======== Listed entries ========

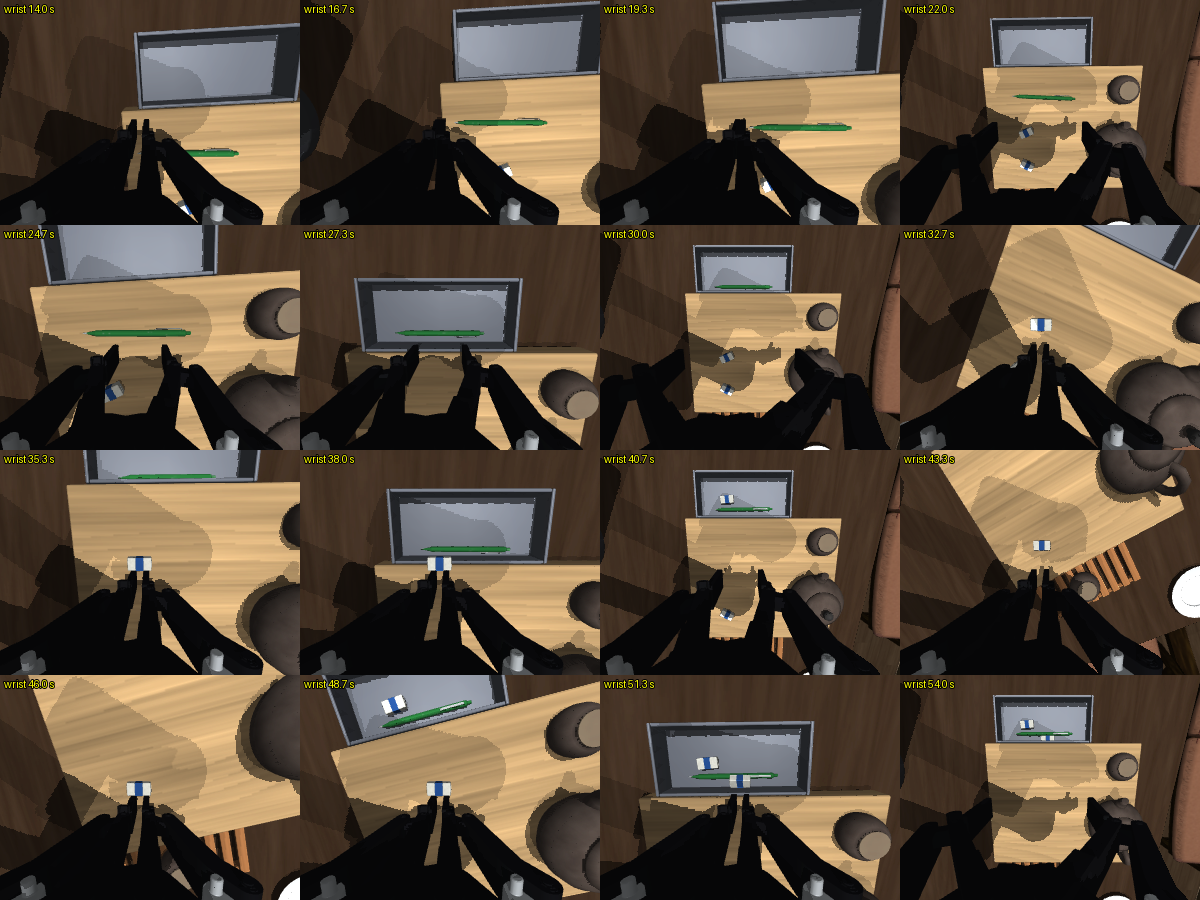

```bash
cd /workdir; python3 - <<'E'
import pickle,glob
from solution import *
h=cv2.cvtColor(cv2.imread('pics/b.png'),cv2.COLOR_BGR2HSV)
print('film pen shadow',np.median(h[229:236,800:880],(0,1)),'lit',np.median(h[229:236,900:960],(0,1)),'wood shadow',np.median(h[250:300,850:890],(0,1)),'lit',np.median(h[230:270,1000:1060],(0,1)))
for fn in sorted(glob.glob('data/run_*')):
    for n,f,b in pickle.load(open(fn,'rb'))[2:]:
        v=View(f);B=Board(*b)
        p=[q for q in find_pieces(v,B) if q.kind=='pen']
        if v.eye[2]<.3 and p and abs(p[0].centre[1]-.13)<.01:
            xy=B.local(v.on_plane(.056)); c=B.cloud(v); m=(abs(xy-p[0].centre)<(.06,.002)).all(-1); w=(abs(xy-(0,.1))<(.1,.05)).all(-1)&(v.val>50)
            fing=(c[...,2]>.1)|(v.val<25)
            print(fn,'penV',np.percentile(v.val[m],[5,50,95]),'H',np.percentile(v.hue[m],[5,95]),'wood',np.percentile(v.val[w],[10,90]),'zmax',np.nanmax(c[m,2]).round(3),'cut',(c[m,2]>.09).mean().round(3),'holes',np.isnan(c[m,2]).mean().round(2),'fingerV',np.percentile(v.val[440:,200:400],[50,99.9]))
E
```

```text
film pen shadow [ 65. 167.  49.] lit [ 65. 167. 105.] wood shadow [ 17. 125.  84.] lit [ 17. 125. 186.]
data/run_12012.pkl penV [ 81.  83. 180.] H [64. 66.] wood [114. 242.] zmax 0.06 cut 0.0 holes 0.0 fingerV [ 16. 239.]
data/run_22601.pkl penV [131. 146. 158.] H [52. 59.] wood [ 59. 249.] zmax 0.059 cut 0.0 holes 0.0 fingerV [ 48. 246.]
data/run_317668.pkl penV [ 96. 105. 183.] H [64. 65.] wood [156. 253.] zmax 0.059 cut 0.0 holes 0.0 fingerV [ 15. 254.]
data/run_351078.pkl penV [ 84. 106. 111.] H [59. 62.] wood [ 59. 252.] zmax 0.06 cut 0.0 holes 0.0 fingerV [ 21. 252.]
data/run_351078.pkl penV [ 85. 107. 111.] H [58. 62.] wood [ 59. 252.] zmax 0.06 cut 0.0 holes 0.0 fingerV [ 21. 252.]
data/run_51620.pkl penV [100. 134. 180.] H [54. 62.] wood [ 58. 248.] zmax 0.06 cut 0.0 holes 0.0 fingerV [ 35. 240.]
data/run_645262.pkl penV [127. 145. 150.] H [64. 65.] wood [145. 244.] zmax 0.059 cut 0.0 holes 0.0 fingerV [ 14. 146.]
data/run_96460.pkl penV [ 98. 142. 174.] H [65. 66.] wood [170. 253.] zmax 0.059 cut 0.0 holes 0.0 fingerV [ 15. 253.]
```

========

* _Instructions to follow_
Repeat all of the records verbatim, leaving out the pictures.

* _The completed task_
```bash
cd /workdir; python3 - <<'E'
import pickle,glob
from solution import *
h=cv2.cvtColor(cv2.imread('pics/b.png'),cv2.COLOR_BGR2HSV)
print('film pen shadow',np.median(h[229:236,800:880],(0,1)),'lit',np.median(h[229:236,900:960],(0,1)),'wood shadow',np.median(h[250:300,850:890],(0,1)),'lit',np.median(h[230:270,1000:1060],(0,1)))
for fn in sorted(glob.glob('data/run_*')):
    for n,f,b in pickle.load(open(fn,'rb'))[2:]:
        v=View(f);B=Board(*b)
        p=[q for q in find_pieces(v,B) if q.kind=='pen']
        if v.eye[2]<.3 and p and abs(p[0].centre[1]-.13)<.01:
            xy=B.local(v.on_plane(.056)); c=B.cloud(v); m=(abs(xy-p[0].centre)<(.06,.002)).all(-1); w=(abs(xy-(0,.1))<(.1,.05)).all(-1)&(v.val>50)
            fing=(c[...,2]>.1)|(v.val<25)
            print(fn,'penV',np.percentile(v.val[m],[5,50,95]),'H',np.percentile(v.hue[m],[5,95]),'wood',np.percentile(v.val[w],[10,90]),'zmax',np.nanmax(c[m,2]).round(3),'cut',(c[m,2]>.09).mean().round(3),'holes',np.isnan(c[m,2]).mean().round(2),'fingerV',np.percentile(v.val[440:,200:400],[50,99.9]))
E
```

```text
film pen shadow [ 65. 167.  49.] lit [ 65. 167. 105.] wood shadow [ 17. 125.  84.] lit [ 17. 125. 186.]
data/run_12012.pkl penV [ 81.  83. 180.] H [64. 66.] wood [114. 242.] zmax 0.06 cut 0.0 holes 0.0 fingerV [ 16. 239.]
data/run_22601.pkl penV [131. 146. 158.] H [52. 59.] wood [ 59. 249.] zmax 0.059 cut 0.0 holes 0.0 fingerV [ 48. 246.]
data/run_317668.pkl penV [ 96. 105. 183.] H [64. 65.] wood [156. 253.] zmax 0.059 cut 0.0 holes 0.0 fingerV [ 15. 254.]
data/run_351078.pkl penV [ 84. 106. 111.] H [59. 62.] wood [ 59. 252.] zmax 0.06 cut 0.0 holes 0.0 fingerV [ 21. 252.]
data/run_351078.pkl penV [ 85. 107. 111.] H [58. 62.] wood [ 59. 252.] zmax 0.06 cut 0.0 holes 0.0 fingerV [ 21. 252.]
data/run_51620.pkl penV [100. 134. 180.] H [54. 62.] wood [ 58. 248.] zmax 0.06 cut 0.0 holes 0.0 fingerV [ 35. 240.]
data/run_645262.pkl penV [127. 145. 150.] H [64. 65.] wood [145. 244.] zmax 0.059 cut 0.0 holes 0.0 fingerV [ 14. 146.]
data/run_96460.pkl penV [ 98. 142. 174.] H [65. 66.] wood [170. 253.] zmax 0.059 cut 0.0 holes 0.0 fingerV [ 15. 253.]
```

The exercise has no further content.